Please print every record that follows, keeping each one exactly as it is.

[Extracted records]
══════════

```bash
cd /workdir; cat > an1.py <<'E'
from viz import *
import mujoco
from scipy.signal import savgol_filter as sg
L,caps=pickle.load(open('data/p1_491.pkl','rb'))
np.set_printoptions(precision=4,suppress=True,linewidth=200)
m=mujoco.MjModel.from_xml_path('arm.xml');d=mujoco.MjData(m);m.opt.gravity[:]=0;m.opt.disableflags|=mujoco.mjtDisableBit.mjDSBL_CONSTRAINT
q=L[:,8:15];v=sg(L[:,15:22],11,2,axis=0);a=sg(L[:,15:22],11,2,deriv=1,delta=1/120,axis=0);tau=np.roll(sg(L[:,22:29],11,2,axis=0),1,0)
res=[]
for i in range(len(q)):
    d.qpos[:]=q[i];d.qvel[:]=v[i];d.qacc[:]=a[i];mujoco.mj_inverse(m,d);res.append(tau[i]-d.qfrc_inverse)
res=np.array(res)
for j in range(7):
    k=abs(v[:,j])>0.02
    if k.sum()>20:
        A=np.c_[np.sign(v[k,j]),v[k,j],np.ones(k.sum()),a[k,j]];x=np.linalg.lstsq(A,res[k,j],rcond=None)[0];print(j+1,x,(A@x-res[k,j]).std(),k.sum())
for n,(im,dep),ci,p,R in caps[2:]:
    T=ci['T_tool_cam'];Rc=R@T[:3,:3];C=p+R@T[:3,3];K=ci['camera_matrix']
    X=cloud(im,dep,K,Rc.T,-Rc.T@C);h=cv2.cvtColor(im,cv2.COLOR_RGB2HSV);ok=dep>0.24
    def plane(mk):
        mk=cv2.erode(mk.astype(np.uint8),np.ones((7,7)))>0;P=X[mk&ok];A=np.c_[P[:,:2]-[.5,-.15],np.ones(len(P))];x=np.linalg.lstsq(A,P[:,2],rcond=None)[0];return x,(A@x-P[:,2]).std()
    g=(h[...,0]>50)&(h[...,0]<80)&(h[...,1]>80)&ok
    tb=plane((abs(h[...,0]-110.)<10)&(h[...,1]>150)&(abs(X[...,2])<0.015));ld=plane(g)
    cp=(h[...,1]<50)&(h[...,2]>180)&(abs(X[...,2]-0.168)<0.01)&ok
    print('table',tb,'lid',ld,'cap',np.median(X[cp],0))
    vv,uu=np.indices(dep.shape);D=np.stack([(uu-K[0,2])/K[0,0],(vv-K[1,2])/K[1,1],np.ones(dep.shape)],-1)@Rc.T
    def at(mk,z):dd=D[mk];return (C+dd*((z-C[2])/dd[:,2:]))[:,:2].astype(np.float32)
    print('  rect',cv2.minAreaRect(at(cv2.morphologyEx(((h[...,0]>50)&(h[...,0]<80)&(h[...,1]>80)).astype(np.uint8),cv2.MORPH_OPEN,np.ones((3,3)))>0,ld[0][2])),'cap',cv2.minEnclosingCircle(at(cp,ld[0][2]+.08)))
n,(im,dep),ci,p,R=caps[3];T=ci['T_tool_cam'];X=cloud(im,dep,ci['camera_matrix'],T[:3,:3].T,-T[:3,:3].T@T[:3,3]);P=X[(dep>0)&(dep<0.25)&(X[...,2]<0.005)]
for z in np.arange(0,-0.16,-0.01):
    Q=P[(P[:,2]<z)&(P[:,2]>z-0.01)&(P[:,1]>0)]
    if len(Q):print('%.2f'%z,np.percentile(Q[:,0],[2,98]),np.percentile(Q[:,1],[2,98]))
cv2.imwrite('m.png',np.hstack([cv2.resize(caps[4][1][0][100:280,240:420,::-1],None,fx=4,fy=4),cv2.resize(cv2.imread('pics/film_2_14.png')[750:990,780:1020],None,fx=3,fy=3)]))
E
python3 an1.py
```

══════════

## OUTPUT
```bash
cd /workdir; cat > an1.py <<'E'
from viz import *
import mujoco
from scipy.signal import savgol_filter as sg
L,caps=pickle.load(open('data/p1_491.pkl','rb'))
np.set_printoptions(precision=4,suppress=True,linewidth=200)
m=mujoco.MjModel.from_xml_path('arm.xml');d=mujoco.MjData(m);m.opt.gravity[:]=0;m.opt.disableflags|=mujoco.mjtDisableBit.mjDSBL_CONSTRAINT
q=L[:,8:15];v=sg(L[:,15:22],11,2,axis=0);a=sg(L[:,15:22],11,2,deriv=1,delta=1/120,axis=0);tau=np.roll(sg(L[:,22:29],11,2,axis=0),1,0)
res=[]
for i in range(len(q)):
    d.qpos[:]=q[i];d.qvel[:]=v[i];d.qacc[:]=a[i];mujoco.mj_inverse(m,d);res.append(tau[i]-d.qfrc_inverse)
res=np.array(res)
for j in range(7):
    k=abs(v[:,j])>0.02
    if k.sum()>20:
        A=np.c_[np.sign(v[k,j]),v[k,j],np.ones(k.sum()),a[k,j]];x=np.linalg.lstsq(A,res[k,j],rcond=None)[0];print(j+1,x,(A@x-res[k,j]).std(),k.sum())
for n,(im,dep),ci,p,R in caps[2:]:
    T=ci['T_tool_cam'];Rc=R@T[:3,:3];C=p+R@T[:3,3];K=ci['camera_matrix']
    X=cloud(im,dep,K,Rc.T,-Rc.T@C);h=cv2.cvtColor(im,cv2.COLOR_RGB2HSV);ok=dep>0.24
    def plane(mk):
        mk=cv2.erode(mk.astype(np.uint8),np.ones((7,7)))>0;P=X[mk&ok];A=np.c_[P[:,:2]-[.5,-.15],np.ones(len(P))];x=np.linalg.lstsq(A,P[:,2],rcond=None)[0];return x,(A@x-P[:,2]).std()
    g=(h[...,0]>50)&(h[...,0]<80)&(h[...,1]>80)&ok
    tb=plane((abs(h[...,0]-110.)<10)&(h[...,1]>150)&(abs(X[...,2])<0.015));ld=plane(g)
    cp=(h[...,1]<50)&(h[...,2]>180)&(abs(X[...,2]-0.168)<0.01)&ok
    print('table',tb,'lid',ld,'cap',np.median(X[cp],0))
    vv,uu=np.indices(dep.shape);D=np.stack([(uu-K[0,2])/K[0,0],(vv-K[1,2])/K[1,1],np.ones(dep.shape)],-1)@Rc.T
    def at(mk,z):dd=D[mk];return (C+dd*((z-C[2])/dd[:,2:]))[:,:2].astype(np.float32)
    print('  rect',cv2.minAreaRect(at(cv2.morphologyEx(((h[...,0]>50)&(h[...,0]<80)&(h[...,1]>80)).astype(np.uint8),cv2.MORPH_OPEN,np.ones((3,3)))>0,ld[0][2])),'cap',cv2.minEnclosingCircle(at(cp,ld[0][2]+.08)))
n,(im,dep),ci,p,R=caps[3];T=ci['T_tool_cam'];X=cloud(im,dep,ci['camera_matrix'],T[:3,:3].T,-T[:3,:3].T@T[:3,3]);P=X[(dep>0)&(dep<0.25)&(X[...,2]<0.005)]
for z in np.arange(0,-0.16,-0.01):
    Q=P[(P[:,2]<z)&(P[:,2]>z-0.01)&(P[:,1]>0)]
    if len(Q):print('%.2f'%z,np.percentile(Q[:,0],[2,98]),np.percentile(Q[:,1],[2,98]))
cv2.imwrite('m.png',np.hstack([cv2.resize(caps[4][1][0][100:280,240:420,::-1],None,fx=4,fy=4),cv2.resize(cv2.imread('pics/film_2_14.png')[750:990,780:1020],None,fx=3,fy=3)]))
E
python3 an1.py
```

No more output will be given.